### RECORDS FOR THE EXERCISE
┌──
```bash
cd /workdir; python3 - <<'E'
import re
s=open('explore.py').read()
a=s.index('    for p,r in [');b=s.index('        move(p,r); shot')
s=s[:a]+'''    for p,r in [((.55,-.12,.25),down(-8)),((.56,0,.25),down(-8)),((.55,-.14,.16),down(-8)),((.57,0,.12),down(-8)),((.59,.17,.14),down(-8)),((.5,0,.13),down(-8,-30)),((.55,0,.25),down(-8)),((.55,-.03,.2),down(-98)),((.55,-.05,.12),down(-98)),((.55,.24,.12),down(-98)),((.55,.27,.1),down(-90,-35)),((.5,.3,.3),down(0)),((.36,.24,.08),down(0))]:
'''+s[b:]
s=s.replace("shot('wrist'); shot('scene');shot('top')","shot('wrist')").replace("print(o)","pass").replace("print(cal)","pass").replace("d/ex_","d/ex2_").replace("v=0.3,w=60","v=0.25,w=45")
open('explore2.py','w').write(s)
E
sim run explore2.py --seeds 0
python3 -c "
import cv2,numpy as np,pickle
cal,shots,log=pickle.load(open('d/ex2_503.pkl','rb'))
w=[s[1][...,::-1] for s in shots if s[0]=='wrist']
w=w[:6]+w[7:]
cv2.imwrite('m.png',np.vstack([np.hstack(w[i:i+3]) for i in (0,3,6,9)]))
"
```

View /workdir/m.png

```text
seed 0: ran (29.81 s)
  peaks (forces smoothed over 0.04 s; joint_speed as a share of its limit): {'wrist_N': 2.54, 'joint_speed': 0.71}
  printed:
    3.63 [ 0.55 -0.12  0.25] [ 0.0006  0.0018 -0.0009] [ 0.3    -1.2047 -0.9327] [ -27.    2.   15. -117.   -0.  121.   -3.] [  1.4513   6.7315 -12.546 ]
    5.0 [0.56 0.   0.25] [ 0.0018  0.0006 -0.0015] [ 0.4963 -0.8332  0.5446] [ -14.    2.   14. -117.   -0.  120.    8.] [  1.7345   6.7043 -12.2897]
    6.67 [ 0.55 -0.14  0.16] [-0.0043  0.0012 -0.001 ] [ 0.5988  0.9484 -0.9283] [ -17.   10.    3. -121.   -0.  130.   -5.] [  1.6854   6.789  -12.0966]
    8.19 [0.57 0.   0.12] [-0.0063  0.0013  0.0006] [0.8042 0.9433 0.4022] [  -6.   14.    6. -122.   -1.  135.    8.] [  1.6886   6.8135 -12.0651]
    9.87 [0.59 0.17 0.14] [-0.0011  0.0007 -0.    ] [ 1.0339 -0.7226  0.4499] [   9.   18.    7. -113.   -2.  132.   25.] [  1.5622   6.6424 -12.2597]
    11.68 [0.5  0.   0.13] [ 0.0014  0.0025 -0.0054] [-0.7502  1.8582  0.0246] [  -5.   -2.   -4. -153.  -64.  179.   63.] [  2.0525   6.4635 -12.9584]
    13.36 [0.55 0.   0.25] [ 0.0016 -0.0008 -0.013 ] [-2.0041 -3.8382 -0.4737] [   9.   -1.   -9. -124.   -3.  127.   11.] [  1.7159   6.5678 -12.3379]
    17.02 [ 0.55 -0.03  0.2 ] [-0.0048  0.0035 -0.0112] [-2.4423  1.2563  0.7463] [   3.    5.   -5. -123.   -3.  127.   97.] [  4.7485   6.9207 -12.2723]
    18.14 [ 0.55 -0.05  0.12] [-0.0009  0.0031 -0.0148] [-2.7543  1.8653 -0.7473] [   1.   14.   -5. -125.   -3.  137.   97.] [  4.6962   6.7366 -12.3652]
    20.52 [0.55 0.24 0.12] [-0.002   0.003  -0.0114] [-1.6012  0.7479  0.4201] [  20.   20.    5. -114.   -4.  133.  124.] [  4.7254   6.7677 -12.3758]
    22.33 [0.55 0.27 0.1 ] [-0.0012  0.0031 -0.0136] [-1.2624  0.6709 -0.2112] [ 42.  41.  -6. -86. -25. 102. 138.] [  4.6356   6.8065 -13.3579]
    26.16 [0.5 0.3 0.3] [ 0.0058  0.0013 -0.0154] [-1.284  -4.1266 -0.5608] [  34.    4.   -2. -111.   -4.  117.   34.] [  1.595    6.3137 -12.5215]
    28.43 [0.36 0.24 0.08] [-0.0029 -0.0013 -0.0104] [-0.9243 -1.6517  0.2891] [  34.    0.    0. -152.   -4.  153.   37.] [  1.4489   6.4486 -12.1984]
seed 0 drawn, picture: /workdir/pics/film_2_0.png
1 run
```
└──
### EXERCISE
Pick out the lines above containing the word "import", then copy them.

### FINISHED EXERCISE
import re
import cv2,numpy as np,pickle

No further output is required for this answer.